The franchise's IP value is also reflected in the studio's negotiating leverage. The YRF executive who sits down with a streaming platform to discuss the rights to Dhurandhar 3 is negotiating from a position of strength that no studio negotiating a standalone film can match. The platform knows that the franchise's audience is large, loyal, and global. The platform knows that the previous instalments have performed, and that the next one is likely to perform as well. The platform's willingness to pay for the rights reflects that knowledge, and the premium that the franchise commands—over and above what a comparable non‑franchise film would command—is the market's valuation of the IP that YRF has built.
The franchise's IP value is also a hedge against the volatility of the theatrical box office. The studio that owns a successful franchise is not dependent on the performance of any single film for its survival. The franchise generates revenue from multiple sources, across multiple windows, and the failure of one instalment—however painful—does not destroy the value of the IP. The James Bond franchise has survived six decades, multiple actors, and several critical and commercial disappointments because the IP itself—the character, the world, the mythology—is more valuable than any single film. The Dhurandhar franchise is being built on the same principle: the IP is the asset, the films are the returns on that asset, and the returns will compound over time as long as the IP is managed with care.
What This Signals
The Dhurandhar duology is not primarily a story about two films. It is a story about the structural transformation of the Indian film industry's relationship with intellectual property—a shift from a model in which the film is the asset to a model in which the franchise is the asset, from a system in which the returns are captured in a single theatrical run to a system in which the returns are distributed across multiple instalments, multiple formats, and multiple decades.

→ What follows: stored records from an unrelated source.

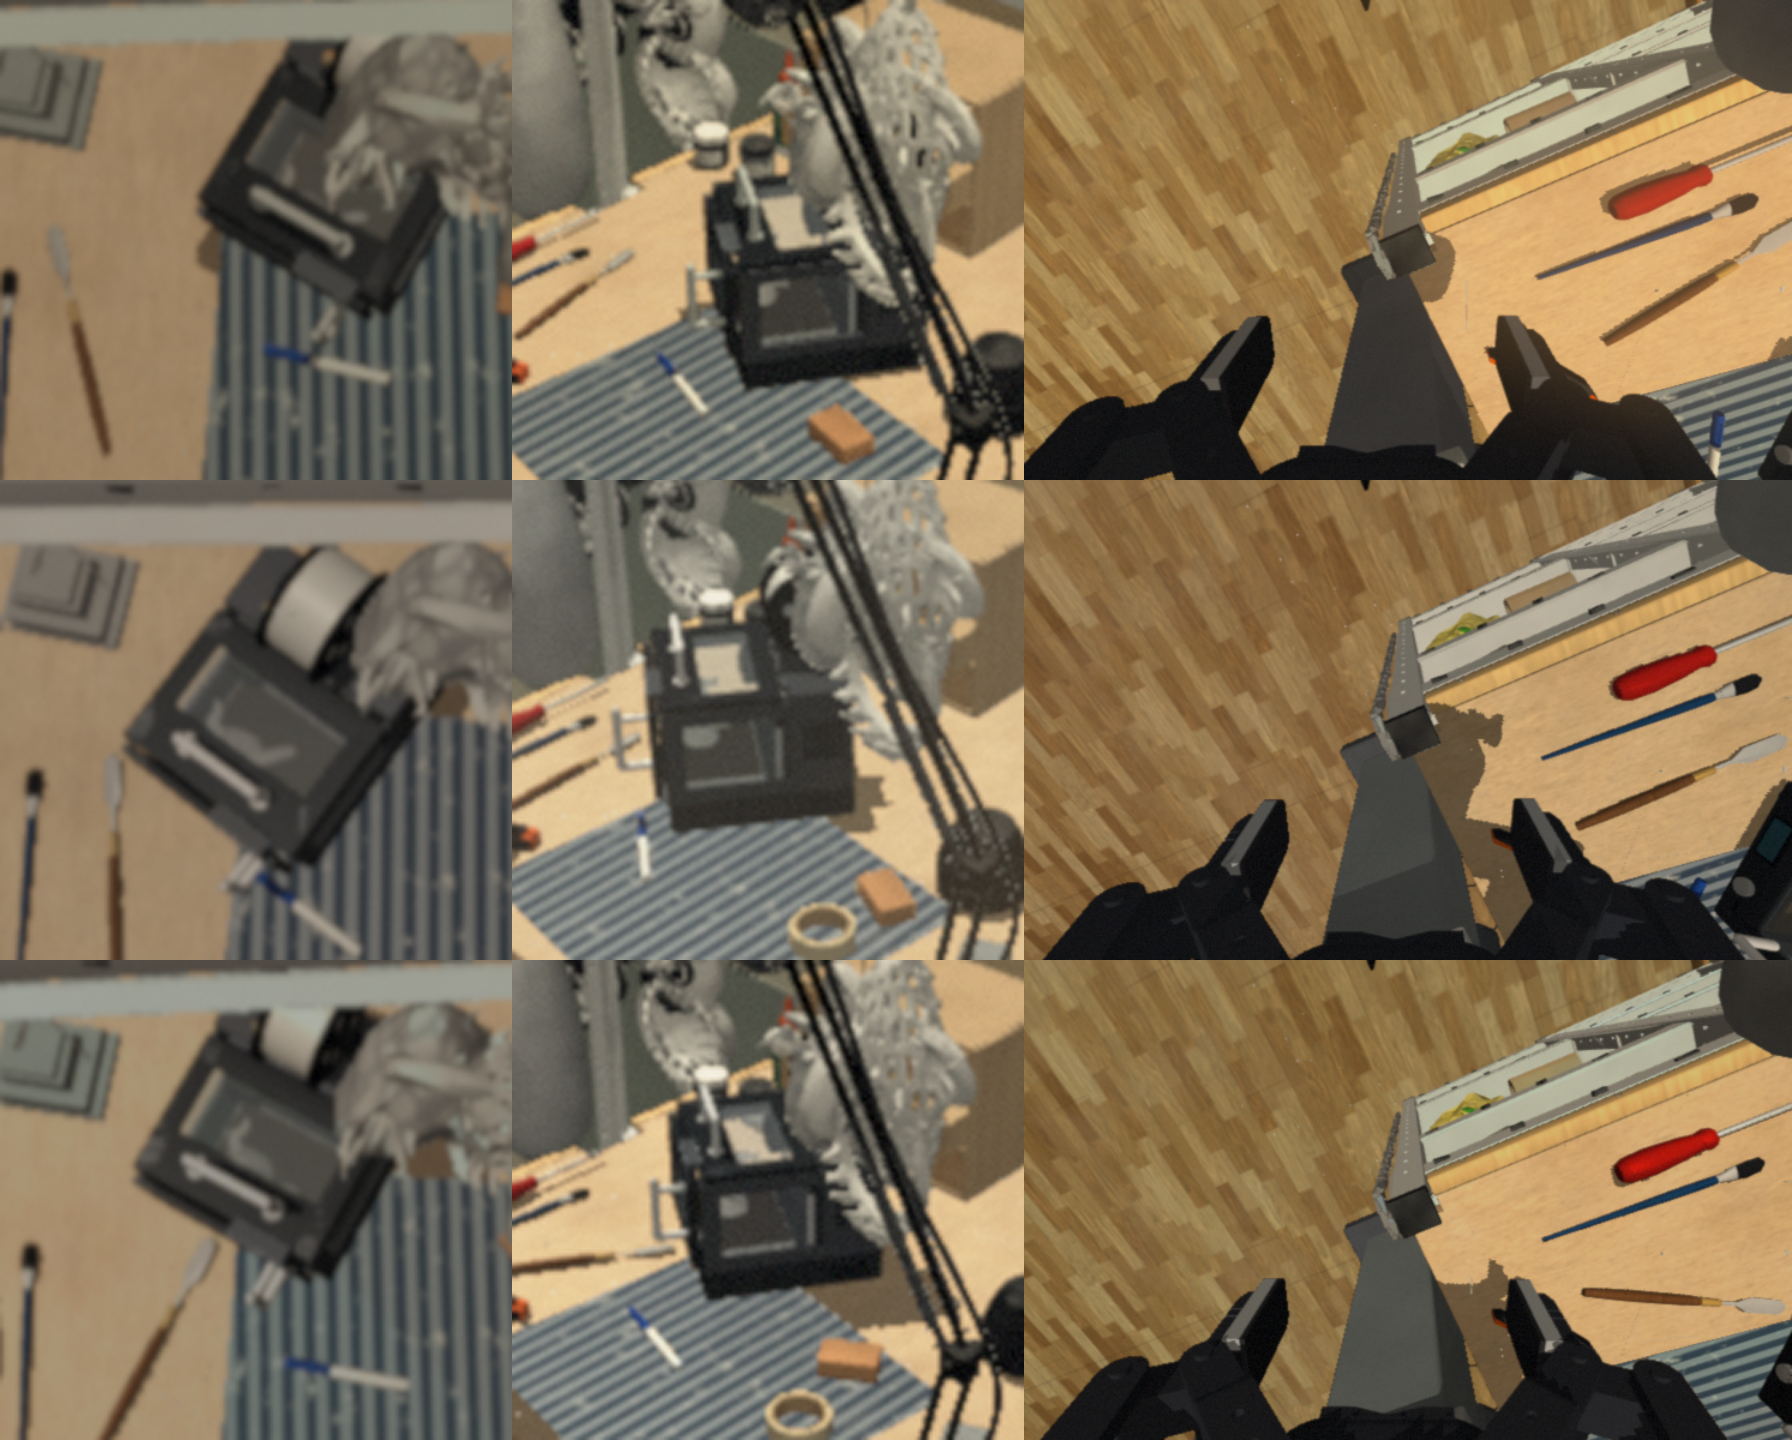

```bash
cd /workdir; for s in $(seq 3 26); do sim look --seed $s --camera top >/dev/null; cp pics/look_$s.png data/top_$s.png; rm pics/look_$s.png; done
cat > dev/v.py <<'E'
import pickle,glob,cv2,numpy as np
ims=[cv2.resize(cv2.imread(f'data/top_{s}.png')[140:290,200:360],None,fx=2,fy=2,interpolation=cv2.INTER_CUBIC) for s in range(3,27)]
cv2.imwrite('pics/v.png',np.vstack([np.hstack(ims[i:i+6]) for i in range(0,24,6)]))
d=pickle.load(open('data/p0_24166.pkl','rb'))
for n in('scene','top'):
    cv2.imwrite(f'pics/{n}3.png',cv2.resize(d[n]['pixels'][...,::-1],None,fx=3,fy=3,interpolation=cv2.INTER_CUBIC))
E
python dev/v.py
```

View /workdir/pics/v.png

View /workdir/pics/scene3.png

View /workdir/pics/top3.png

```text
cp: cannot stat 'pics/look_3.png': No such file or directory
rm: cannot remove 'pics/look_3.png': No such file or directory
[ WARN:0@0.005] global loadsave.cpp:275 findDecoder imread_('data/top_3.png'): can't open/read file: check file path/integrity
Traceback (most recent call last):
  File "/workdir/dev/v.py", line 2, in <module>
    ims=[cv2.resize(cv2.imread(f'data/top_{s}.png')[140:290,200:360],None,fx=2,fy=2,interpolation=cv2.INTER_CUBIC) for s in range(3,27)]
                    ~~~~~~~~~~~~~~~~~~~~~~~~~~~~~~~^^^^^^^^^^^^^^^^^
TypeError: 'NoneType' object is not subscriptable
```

The shift is not complete, and it will never be universal. The vast majority of Indian films will never be part of a franchise, and the franchise model will remain the preserve of the largest studios and the most commercially potent stars. But the concentration of the model among the elite does not diminish its significance. The elite studios are the ones that command the largest budgets, that attract the largest audiences, and that determine the commercial direction of the industry. Their adoption of the franchise model is a signal to the rest of the market that the old way of doing business—the one‑off, star‑driven, theatrical‑window‑dependent blockbuster—is being replaced by a new way that is more capital‑intensive, more IP‑centric, and more globally oriented than anything the industry has seen before.

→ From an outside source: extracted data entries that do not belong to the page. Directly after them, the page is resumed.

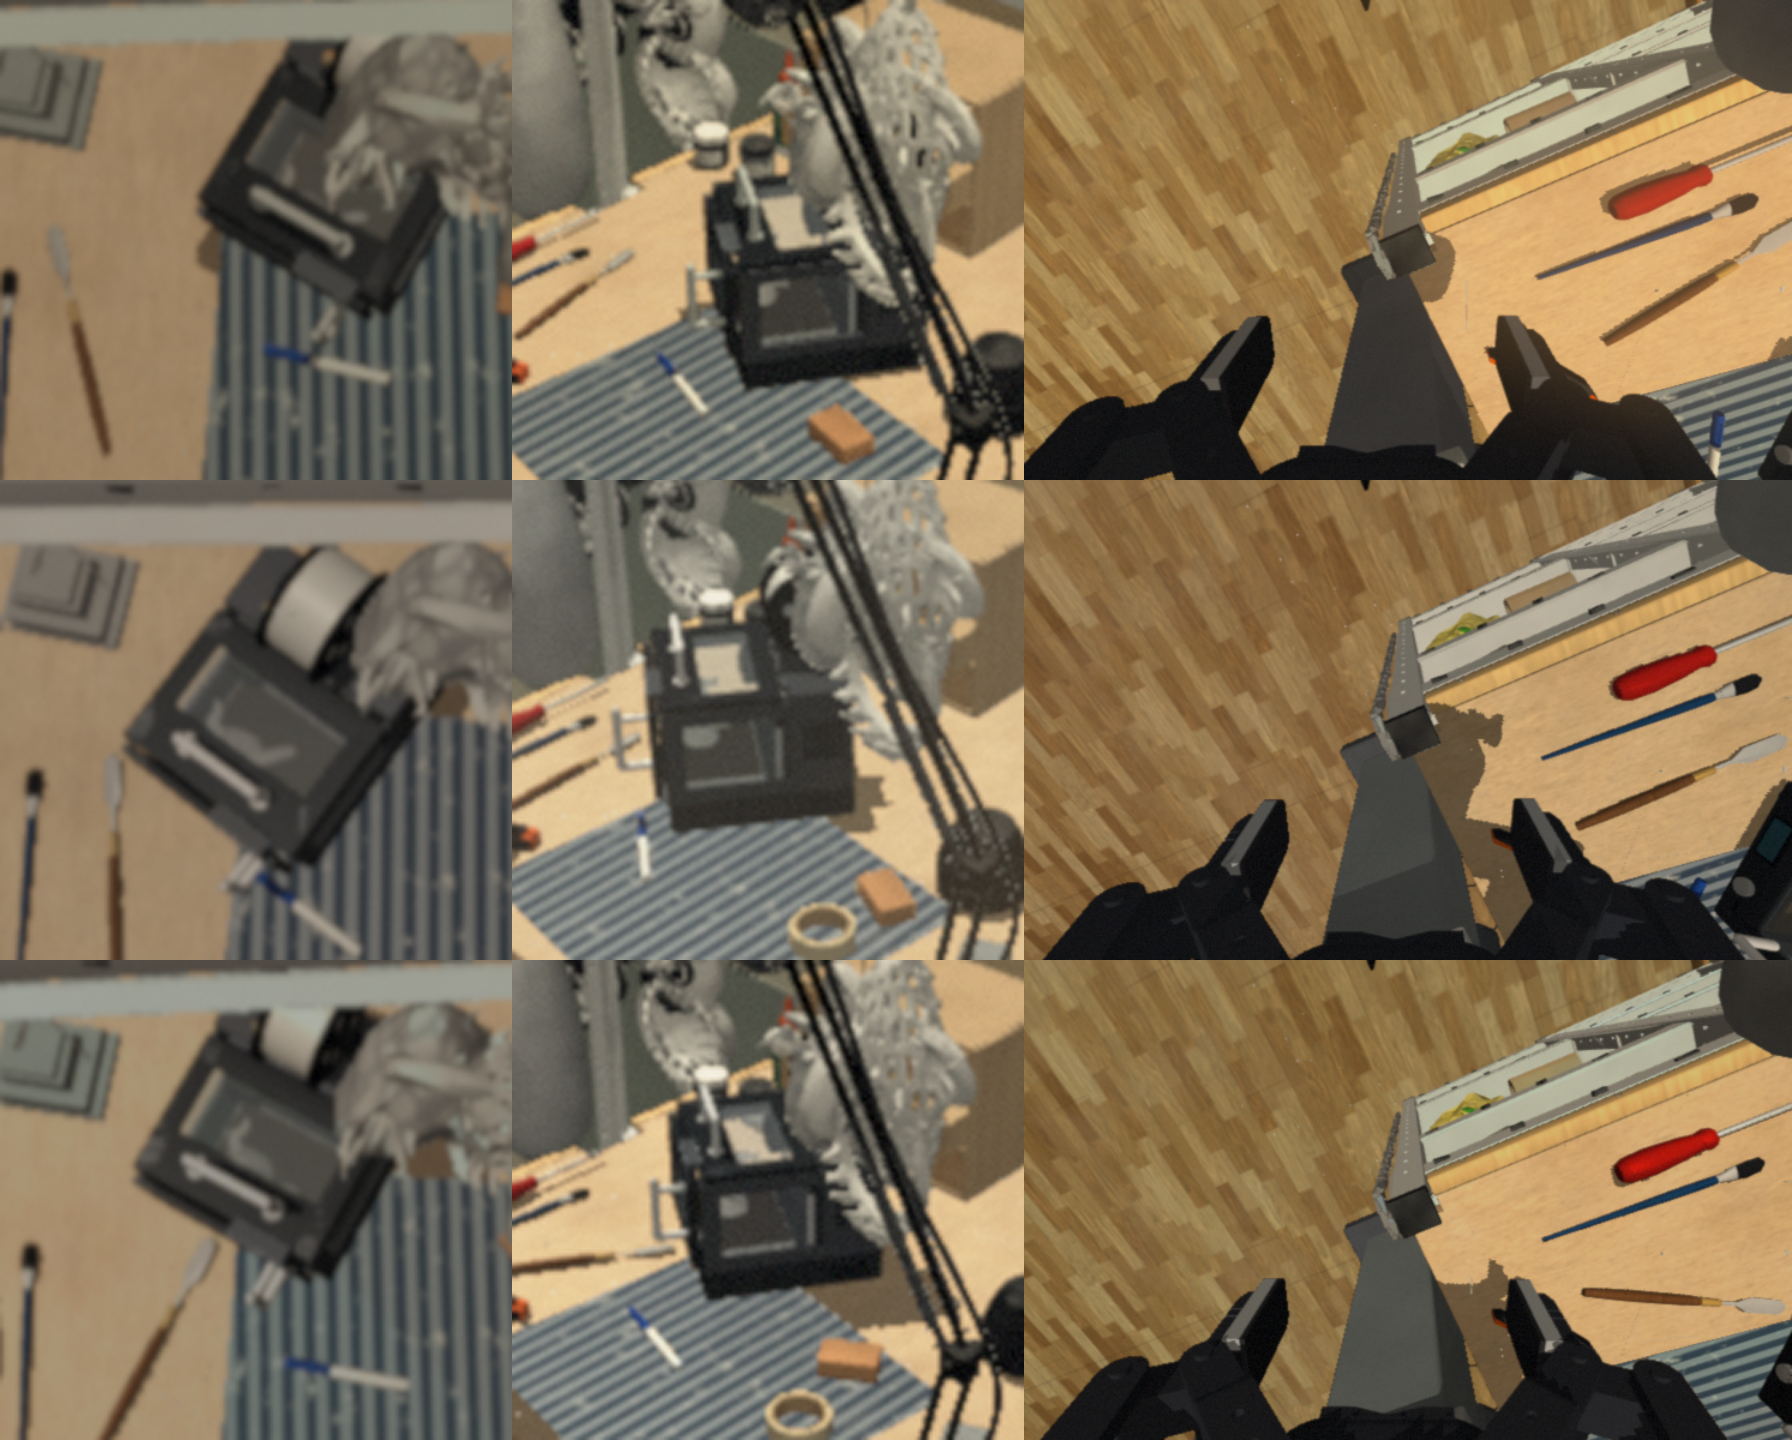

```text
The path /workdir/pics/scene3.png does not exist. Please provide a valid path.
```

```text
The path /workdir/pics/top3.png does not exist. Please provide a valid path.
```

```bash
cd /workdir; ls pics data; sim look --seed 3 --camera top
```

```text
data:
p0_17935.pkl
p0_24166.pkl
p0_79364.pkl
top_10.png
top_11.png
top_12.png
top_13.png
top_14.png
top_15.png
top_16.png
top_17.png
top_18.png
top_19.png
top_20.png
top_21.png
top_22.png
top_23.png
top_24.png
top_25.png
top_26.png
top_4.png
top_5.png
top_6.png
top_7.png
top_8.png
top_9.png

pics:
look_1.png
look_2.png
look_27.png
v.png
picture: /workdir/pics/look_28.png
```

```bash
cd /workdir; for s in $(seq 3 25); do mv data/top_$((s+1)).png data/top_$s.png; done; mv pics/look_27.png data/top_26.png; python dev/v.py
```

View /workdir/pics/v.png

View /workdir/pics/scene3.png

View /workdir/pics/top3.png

The Dhurandhar franchise is the proof of concept. The ₹1,700 crore in global box‑office revenue, the ₹400 crore streaming deal, the ₹150 crore satellite sale—these are the returns on a bet that YRF made when it decided to build a franchise from scratch. The bet has paid off, and the returns are now being reinvested in the next instalment, the next spin‑off, the next expansion of the universe. The franchise factory is operational. The template is proven. The rest of the industry is watching, and the studios that are not building their own franchises today are the studios that will be competing for the leftovers tomorrow.